Coup de tonnerre dans le monde de la vente de vins en ligne. Le tribunal de commerce de Paris a placé en redressement judiciaire, lundi 7 octobre, le groupe Héraclès, nouveau nom du groupe 1855. Une décision qui intervient après les multiples difficultés que rencontre le site de vente de vin en ligne depuis des années. En juillet dernier, une partie de ses stocks (21000 bouteilles), avait été saisie à Bordeaux, puis vendue aux enchères.

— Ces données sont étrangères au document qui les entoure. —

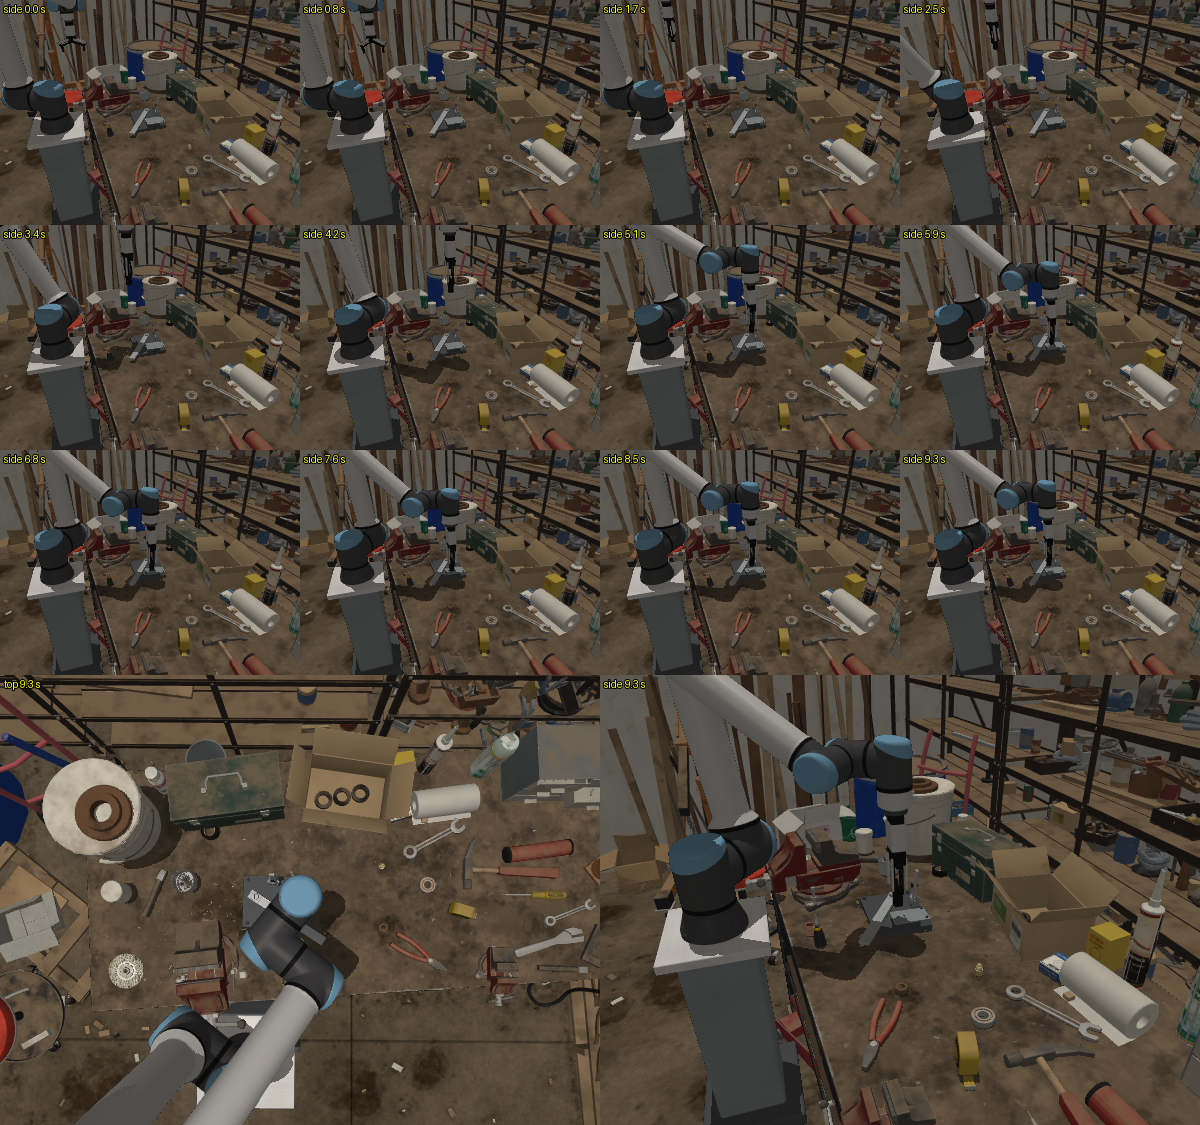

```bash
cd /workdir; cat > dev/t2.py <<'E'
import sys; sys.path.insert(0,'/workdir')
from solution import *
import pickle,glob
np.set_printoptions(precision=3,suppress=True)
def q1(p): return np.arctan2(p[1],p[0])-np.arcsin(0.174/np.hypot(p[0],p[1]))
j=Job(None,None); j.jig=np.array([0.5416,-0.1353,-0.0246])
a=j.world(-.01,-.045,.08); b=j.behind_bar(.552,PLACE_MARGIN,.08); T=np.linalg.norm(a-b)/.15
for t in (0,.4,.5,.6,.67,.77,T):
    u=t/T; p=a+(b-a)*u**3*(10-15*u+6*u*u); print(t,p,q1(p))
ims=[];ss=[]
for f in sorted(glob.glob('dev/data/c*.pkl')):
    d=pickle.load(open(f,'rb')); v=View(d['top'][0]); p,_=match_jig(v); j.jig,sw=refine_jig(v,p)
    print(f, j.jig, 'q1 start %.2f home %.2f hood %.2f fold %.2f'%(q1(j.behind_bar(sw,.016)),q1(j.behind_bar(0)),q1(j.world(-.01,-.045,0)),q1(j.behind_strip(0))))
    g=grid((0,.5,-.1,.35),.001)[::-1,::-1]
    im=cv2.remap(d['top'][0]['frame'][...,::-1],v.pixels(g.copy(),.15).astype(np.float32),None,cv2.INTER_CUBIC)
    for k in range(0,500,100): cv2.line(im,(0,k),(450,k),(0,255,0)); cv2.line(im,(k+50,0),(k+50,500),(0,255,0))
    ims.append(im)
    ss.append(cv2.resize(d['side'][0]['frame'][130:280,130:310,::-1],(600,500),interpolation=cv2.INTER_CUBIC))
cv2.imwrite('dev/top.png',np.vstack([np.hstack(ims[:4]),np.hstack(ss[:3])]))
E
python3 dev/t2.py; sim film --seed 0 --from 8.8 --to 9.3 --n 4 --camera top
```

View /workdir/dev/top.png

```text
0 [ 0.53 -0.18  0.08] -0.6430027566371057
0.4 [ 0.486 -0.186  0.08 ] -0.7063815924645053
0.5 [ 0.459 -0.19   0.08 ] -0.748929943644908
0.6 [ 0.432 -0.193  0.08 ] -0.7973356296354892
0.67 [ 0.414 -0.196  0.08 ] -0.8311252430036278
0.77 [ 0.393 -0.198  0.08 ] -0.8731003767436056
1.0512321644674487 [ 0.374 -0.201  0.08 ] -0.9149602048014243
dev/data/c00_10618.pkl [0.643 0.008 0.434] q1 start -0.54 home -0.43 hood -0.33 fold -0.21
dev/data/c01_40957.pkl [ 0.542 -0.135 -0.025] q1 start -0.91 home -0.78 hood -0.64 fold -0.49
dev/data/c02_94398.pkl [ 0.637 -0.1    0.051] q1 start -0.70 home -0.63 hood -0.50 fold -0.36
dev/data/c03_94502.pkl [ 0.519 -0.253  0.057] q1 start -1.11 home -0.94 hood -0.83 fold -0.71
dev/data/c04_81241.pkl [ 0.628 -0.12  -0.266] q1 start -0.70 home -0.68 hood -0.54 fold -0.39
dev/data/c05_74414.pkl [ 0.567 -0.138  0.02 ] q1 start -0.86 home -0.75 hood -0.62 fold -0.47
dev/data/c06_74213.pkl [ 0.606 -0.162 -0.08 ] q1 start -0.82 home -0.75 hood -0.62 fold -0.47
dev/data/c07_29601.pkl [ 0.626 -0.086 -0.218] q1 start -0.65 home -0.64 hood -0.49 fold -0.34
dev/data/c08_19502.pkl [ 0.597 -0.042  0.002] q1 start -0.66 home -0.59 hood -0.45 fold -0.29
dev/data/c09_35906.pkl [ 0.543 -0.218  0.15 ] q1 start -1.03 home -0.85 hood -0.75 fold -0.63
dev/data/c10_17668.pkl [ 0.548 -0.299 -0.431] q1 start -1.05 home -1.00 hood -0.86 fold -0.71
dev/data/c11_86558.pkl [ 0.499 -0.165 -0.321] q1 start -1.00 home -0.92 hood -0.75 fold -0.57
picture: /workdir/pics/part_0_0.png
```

En septembre, le groupe Héraclès a tenté de se placer sous la protection du tribunal de commerce de Paris afin d’entamer une procédure de sauvegarde. Las, ses comptes étaient si désastreux qu’il a été considéré comme étant, aux yeux du tribunal, en cessation de paiement. L’épilogue était dès lors inévitable : le tribunal de commerce de Paris a prononcé hier sa mise en redressement judiciaire et nommé un administrateur judiciaire, Me Stéphane Gorrias, afin de gérer les créances impayées.

Discours arrogant

Ce matin, Héraclès n’a pas hésité ouvrir les pare-feux en publiant un communiqué de presse annonçant qu’il se plaçait "sous la protection du Tribunal de commerce de Paris". Héraclès n’hésite pas à en expliquer la raison : "Afin de mettre en place un plan de traitement global et équitable des derniers clients attendant des Bordeaux Primeurs". Le groupe considère que malgré les tensions rencontrées, il a livré pour 38 millions d’euros de vins en primeur au cours de ses dernières années et que la très grande majorité des clients a été livrée.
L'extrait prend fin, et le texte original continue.